All of the following provisions apply to persons charged with a misdemeanor or a felony other than a felony listed in division (C)(1) of this section who are committed by the probate court subsequent to the court's or prosecutor's filing of an affidavit for civil commitment under authority of this division:

(a) The chief clinical officer of the entity, hospital, or facility, the managing officer or director of the institution, facility, or jail, or the person to which the defendant is committed or admitted shall do all of the following:

(i) Notify the prosecutor, in writing, of the discharge of the defendant, send the notice at least ten days prior to the discharge unless the discharge is by the probate court, and state in the notice the date on which the defendant will be discharged;

(ii) Notify the prosecutor, in writing, when the defendant is absent without leave or is granted unsupervised, off-grounds movement, and send this notice promptly after the discovery of the absence without leave or prior to the granting of the unsupervised, off-grounds movement, whichever is applicable;

(iii) Notify the prosecutor, in writing, of the change of the defendant's commitment or admission to voluntary status, send the notice promptly upon learning of the change to voluntary status, and state in the notice the date on which the defendant was committed or admitted on a voluntary status.

(b) Upon receiving notice that the defendant will be granted unsupervised, off-grounds movement, the prosecutor either shall re-indict the defendant or promptly notify the court that the prosecutor does not intend to prosecute the charges against the defendant.

(I) If a defendant is convicted of a crime and sentenced to a jail, the defendant's sentence shall be reduced by the total number of days the defendant is confined for evaluation to determine the defendant's competence to stand trial or treatment under this section and sections 2945.37 and 2945.371 of the Revised Code or by the total number of days the defendant is confined for evaluation to determine the defendant's mental condition at the time of the offense charged.

Sec. 2945.39. (A) If a defendant who is charged with an offense described in division (C)(1) of section 2945.38 of the Revised Code is found incompetent to stand trial, after the expiration of the maximum time for treatment as specified in division (C) of that section or after the court finds that there is not a substantial probability that the defendant will become competent to stand trial even if the defendant is provided with a course of treatment, one of the following applies:

(1) The court or the prosecutor may file an affidavit in probate court or with the trial court for civil commitment of the defendant in the manner provided in Chapter 5122. or 5123. of the Revised Code.

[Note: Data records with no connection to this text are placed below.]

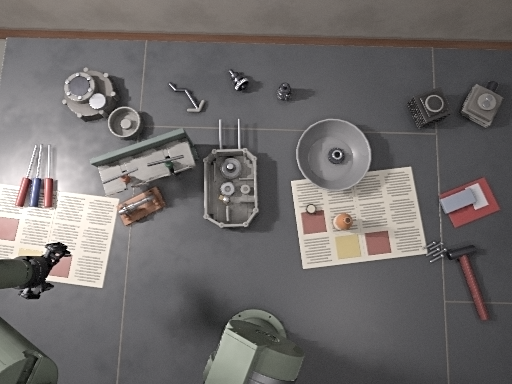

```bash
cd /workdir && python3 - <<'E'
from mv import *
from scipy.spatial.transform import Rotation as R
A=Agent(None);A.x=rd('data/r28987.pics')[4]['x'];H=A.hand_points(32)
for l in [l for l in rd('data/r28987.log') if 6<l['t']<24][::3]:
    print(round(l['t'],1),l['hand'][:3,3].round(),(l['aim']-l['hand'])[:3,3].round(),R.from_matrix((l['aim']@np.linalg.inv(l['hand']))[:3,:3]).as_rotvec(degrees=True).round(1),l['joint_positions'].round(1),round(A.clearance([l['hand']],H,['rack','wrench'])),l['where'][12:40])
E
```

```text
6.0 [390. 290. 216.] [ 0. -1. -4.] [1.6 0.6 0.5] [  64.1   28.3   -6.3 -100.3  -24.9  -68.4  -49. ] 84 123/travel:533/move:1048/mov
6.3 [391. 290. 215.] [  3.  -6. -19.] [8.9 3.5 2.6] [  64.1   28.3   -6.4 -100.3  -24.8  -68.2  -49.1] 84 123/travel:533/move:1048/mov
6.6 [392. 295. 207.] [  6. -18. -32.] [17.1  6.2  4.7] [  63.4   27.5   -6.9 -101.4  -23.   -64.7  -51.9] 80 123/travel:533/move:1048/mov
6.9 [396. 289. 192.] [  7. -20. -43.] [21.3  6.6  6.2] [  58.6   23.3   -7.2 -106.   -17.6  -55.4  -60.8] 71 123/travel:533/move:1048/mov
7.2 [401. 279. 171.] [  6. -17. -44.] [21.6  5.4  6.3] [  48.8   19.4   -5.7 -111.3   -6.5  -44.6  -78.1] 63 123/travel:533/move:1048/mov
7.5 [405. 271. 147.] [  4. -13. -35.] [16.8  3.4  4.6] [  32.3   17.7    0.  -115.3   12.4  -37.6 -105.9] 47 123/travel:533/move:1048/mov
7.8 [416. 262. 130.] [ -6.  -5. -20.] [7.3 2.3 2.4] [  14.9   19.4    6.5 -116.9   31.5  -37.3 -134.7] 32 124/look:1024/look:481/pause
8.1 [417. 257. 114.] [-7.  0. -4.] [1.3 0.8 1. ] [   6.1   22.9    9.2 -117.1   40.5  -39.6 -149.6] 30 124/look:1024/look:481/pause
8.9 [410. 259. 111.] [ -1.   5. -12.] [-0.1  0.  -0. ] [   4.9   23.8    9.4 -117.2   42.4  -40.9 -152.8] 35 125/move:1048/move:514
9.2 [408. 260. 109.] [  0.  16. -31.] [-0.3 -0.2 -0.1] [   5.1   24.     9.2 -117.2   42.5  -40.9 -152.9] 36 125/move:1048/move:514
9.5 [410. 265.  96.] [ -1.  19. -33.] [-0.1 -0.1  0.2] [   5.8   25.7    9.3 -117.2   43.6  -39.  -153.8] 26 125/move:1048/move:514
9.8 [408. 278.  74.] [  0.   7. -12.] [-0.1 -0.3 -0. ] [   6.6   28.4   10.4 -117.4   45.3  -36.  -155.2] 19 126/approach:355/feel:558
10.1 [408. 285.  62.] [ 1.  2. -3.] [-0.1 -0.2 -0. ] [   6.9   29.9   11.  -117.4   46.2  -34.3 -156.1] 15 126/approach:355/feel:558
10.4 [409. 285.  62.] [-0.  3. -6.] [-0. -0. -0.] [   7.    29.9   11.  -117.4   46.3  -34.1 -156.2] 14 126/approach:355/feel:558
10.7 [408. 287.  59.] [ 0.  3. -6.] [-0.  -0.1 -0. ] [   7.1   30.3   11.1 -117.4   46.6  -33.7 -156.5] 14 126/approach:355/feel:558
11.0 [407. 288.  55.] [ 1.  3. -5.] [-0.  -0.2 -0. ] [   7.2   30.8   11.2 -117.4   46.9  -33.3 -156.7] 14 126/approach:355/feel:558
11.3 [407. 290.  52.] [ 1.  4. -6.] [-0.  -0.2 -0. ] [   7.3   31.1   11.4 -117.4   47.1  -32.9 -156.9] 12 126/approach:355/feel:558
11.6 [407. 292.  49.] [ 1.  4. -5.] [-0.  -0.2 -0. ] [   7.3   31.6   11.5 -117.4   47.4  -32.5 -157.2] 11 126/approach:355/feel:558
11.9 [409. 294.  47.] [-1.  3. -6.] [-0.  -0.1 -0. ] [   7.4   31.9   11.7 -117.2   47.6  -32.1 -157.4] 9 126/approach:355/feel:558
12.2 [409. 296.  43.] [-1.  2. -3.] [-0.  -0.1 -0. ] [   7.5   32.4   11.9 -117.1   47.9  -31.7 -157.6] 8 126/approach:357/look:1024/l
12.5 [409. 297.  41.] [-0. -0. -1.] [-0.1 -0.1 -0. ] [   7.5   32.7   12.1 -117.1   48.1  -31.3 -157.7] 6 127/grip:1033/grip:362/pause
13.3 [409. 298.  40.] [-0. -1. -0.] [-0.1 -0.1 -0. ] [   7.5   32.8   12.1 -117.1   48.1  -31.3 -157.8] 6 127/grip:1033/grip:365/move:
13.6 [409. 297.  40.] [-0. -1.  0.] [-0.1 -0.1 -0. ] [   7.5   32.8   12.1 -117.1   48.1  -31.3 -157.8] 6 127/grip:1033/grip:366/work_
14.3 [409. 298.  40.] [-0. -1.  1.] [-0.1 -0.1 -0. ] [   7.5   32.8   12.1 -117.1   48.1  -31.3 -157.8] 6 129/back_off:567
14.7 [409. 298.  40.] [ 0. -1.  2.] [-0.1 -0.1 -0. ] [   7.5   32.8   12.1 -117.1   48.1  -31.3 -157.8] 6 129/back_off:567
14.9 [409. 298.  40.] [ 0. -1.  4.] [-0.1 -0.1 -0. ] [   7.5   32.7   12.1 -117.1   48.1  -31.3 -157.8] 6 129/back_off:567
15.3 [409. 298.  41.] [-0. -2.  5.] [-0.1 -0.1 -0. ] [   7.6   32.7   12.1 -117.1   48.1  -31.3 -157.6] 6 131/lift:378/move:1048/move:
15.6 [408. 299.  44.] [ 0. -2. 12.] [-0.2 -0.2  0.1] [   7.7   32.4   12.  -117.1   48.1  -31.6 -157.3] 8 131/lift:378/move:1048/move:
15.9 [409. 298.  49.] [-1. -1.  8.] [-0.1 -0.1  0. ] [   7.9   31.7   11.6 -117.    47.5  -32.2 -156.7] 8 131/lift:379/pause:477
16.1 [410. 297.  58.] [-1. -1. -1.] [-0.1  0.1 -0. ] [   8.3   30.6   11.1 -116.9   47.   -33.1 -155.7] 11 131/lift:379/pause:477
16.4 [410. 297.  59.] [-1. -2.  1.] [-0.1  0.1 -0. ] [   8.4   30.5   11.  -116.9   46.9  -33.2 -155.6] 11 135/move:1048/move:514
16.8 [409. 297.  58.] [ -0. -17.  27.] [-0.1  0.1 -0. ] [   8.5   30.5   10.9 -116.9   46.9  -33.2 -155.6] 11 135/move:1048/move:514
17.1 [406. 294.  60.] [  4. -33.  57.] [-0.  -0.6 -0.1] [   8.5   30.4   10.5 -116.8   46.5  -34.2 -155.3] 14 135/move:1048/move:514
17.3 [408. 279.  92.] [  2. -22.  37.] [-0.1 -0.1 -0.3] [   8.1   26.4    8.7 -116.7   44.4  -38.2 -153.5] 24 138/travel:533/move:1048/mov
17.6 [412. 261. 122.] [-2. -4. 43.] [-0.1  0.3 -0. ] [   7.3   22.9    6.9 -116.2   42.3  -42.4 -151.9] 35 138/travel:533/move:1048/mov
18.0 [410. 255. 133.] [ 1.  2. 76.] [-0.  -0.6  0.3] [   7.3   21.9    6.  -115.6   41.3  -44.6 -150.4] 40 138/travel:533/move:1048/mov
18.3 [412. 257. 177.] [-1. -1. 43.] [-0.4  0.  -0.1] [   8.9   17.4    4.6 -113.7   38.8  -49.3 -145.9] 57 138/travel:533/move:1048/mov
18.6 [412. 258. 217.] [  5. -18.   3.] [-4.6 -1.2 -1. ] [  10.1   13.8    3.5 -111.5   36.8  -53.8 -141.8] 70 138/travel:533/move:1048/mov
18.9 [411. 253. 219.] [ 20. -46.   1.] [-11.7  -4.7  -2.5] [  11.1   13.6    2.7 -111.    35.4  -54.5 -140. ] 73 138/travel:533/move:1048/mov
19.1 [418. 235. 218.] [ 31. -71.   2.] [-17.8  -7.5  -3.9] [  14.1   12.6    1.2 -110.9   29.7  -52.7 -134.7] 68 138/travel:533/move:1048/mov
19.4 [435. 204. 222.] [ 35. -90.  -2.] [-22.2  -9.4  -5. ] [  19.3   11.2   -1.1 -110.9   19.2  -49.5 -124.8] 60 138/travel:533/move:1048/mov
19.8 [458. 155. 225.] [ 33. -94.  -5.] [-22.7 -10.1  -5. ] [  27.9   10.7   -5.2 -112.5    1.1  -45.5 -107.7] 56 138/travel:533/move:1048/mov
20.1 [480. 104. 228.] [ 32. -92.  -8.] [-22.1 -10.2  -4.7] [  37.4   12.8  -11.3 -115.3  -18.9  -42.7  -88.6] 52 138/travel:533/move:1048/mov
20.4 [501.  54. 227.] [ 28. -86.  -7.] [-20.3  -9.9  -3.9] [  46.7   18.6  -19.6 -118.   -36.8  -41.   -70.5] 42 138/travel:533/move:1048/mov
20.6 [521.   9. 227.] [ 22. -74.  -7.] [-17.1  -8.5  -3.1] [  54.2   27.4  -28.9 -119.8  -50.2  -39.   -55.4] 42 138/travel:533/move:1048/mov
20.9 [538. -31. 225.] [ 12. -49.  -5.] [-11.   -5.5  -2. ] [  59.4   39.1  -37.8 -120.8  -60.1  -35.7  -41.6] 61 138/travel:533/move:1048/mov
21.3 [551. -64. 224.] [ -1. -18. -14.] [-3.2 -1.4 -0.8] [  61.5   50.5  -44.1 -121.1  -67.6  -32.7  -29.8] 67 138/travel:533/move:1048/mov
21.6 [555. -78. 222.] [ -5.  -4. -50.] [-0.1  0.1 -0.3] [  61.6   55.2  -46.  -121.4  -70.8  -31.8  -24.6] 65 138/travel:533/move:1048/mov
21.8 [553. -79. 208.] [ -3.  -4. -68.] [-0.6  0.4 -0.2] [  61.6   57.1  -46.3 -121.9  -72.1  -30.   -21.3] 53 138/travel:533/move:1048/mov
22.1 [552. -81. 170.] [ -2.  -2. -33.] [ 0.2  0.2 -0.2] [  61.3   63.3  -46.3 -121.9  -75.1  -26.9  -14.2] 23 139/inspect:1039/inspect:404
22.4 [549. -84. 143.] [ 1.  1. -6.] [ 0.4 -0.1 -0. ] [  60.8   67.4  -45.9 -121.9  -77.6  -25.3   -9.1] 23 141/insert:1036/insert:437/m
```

If the court or prosecutor files an affidavit for civil commitment, the court may detain the defendant for ten days pending civil commitment. If the probate court or trial court commits the defendant subsequent to the court's or prosecutor's filing of an affidavit for civil commitment, the chief clinical officer of the entity, hospital, or facility, the managing officer of the institution, the director of the program, or the person to which the defendant is committed or admitted shall send to the prosecutor the notices described in divisions (H)(4)(a)(i) to (iii) of section 2945.38 of the Revised Code within the periods of time and under the circumstances specified in those divisions.

(2) On the motion of the prosecutor or on its own motion, the court may retain jurisdiction over the defendant if, at a hearing, the court finds both of the following by clear and convincing evidence:

(a) The defendant committed the offense with which the defendant is charged.

(b) The defendant is a person with a mental illness subject to court order or a person with an intellectual disability subject to institutionalization by court order.

(B) In making its determination under division (A)(2) of this section as to whether to retain jurisdiction over the defendant, the court may consider all relevant evidence, including, but not limited to, any relevant psychiatric, psychological, or medical testimony or reports, the acts constituting the offense charged, and any history of the defendant that is relevant to the defendant's ability to conform to the law.

(C) If the court conducts a hearing as described in division (A)(2) of this section and if the court does not make both findings described in divisions (A)(2)(a) and (b) of this section by clear and convincing evidence, the court shall dismiss the indictment, information, or complaint against the defendant. Upon the dismissal, the court shall discharge the defendant unless the court or prosecutor files an affidavit in probate court or with the trial court for civil commitment of the defendant pursuant to Chapter 5122. or 5123. of the Revised Code. If the court or prosecutor files an affidavit for civil commitment, the court may order that the defendant be detained for up to ten days pending the civil commitment. If the probate court or trial court commits the defendant subsequent to the court's or prosecutor's filing of an affidavit for civil commitment, the chief clinical officer of the entity, hospital, or facility, the managing officer of the institution, the director of the program, or the person to which the defendant is committed or admitted shall send to the prosecutor the notices described in divisions (H)(4)(a)(i) to (iii) of section 2945.38 of the Revised Code within the periods of time and under the circumstances specified in those divisions. A dismissal of charges under this division is not a bar to further criminal proceedings based on the same conduct.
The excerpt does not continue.